A diminishing glass, used to examine any drawings, will at once show the effect of reduction or diminishing, and in rough and rapid drawing this reduction is depended upon to remove irregularities and coarseness.[5]
IN HARBOUR.
Pen drawing. (Original 7 x 6.)
It may be taken for granted that nearly every reproduction we see has been reduced from the original, some more, some less, and while generally speaking we may say that the effect of reduction is to refine and soften; the beginner, however, will sometimes be troubled by finding an increase in the thickness of the lines which is less agreeable, and is very fickle, and can only to a limited degree be counted upon as to the result. Hence the need for keeping darkly shaded portions as open as possible: that is to say, when lines are very close together, or there is cross-hatching, see that the lines do not needlessly run into each other, but that the little white interstices are well preserved. Keep the shading open (the rough net-like effect can be got rid of by reduction), and remember that not only do some lines thicken up, and so engulf the intervening white, but in reduction the white spaces reduce as well as the black lines, and may be reduced into invisibility.

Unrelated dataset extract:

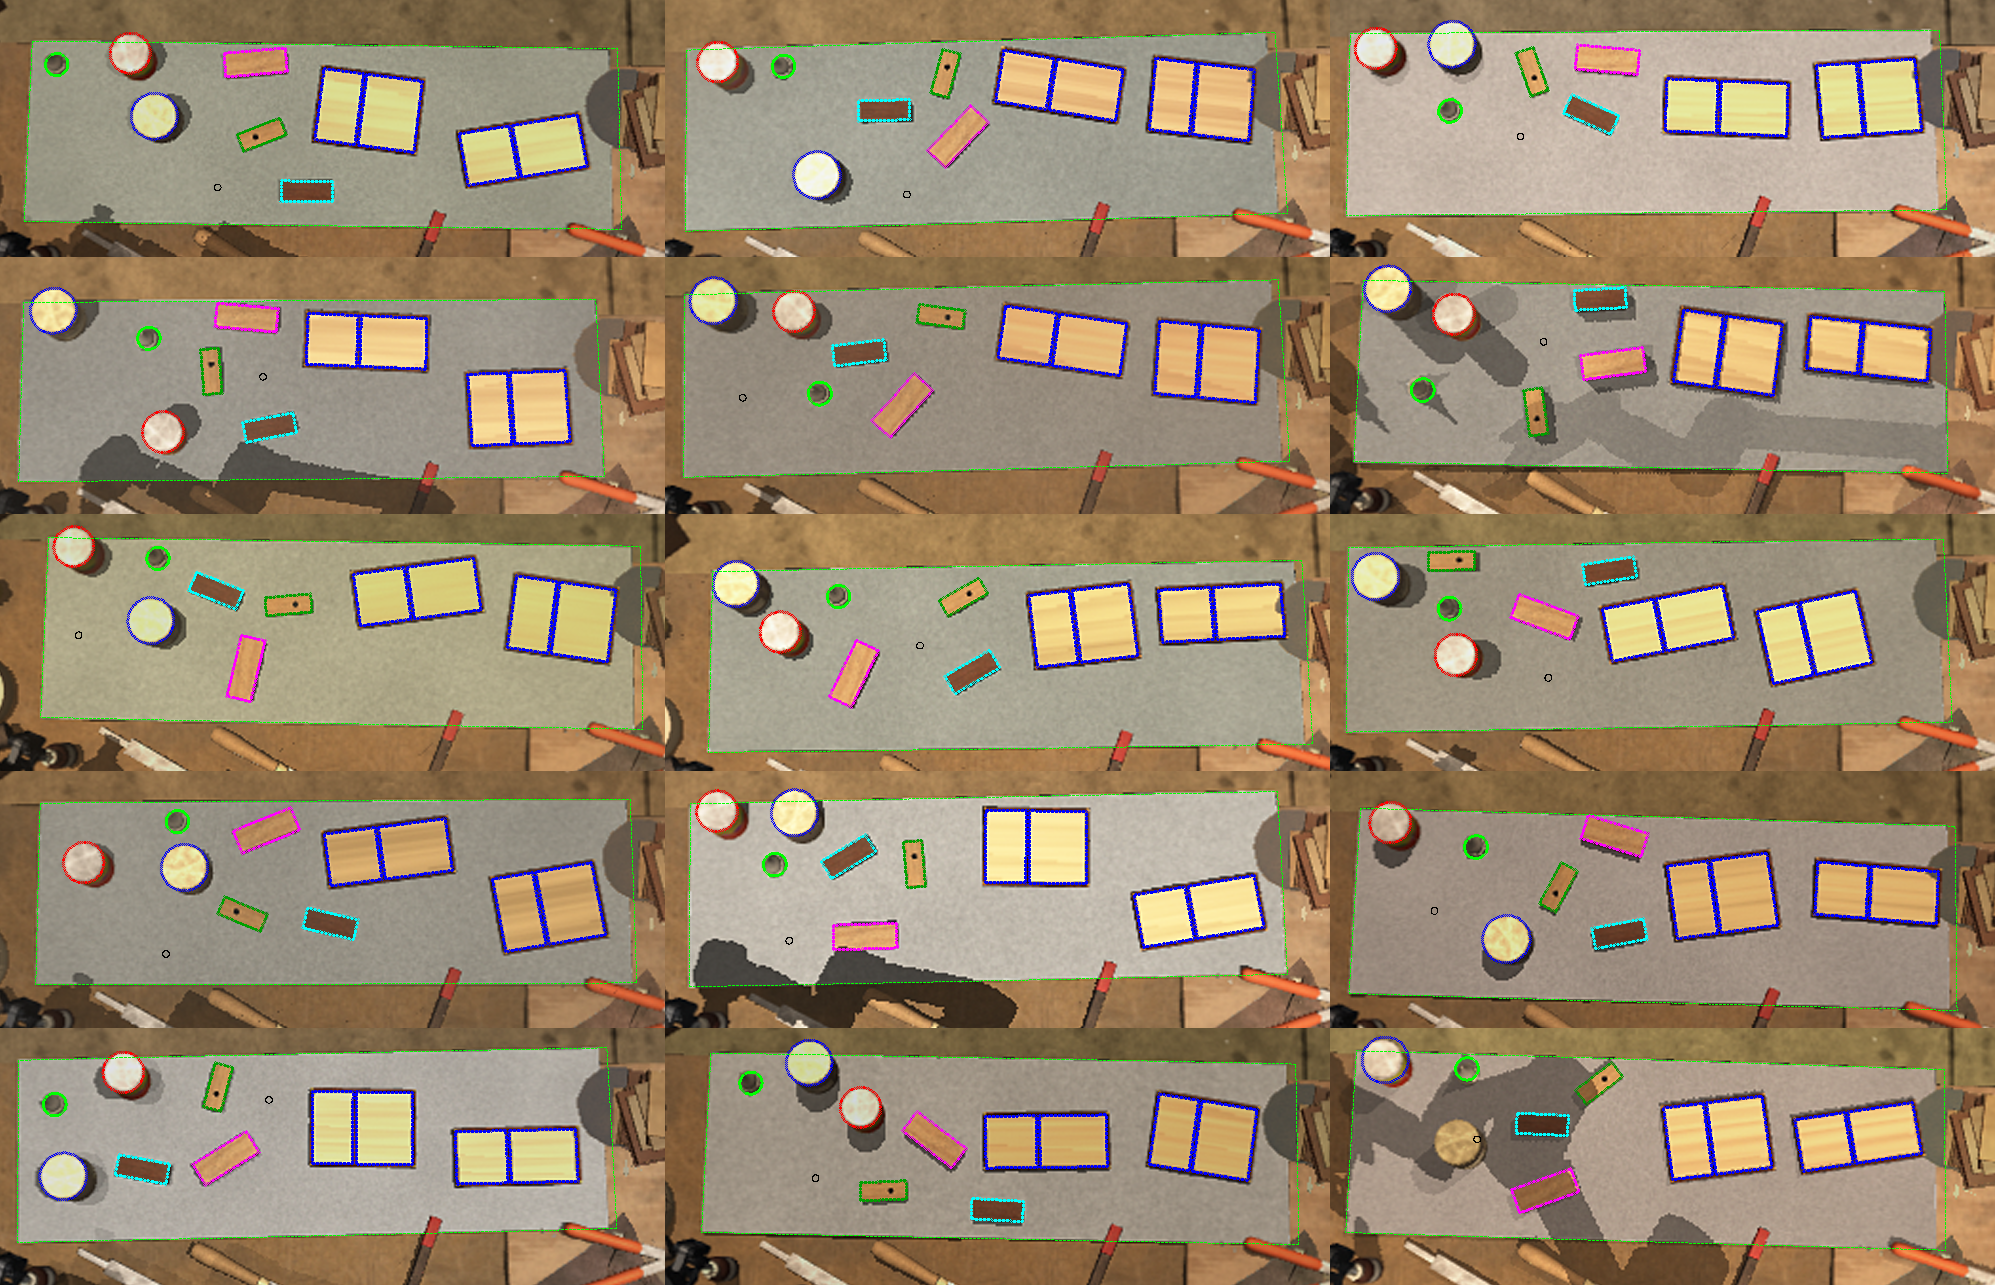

Some definite rules have sometimes been suggested to guide the process man as to the amount of reduction best suited for average work; these, however, like many other rules of the kind, are quite arbitrary. On this subject Mr. Henry Blackburn says, with an authority based upon the experience of reducing, to various scales, some thousands of drawings: "As to the amount of reduction that a drawing will bear in reproduction, it cannot be sufficiently widely known that in spite of rules laid down there is no rule about it."
Same size as original.
In some instances no reduction is required, and the reproduction is so exact a replica of the original that it can hardly be distinguished, yet, "On the other hand, the value of reduction for certain styles of drawing can hardly be over-estimated"; and again, "Every drawing has its scale, to which it is best reduced."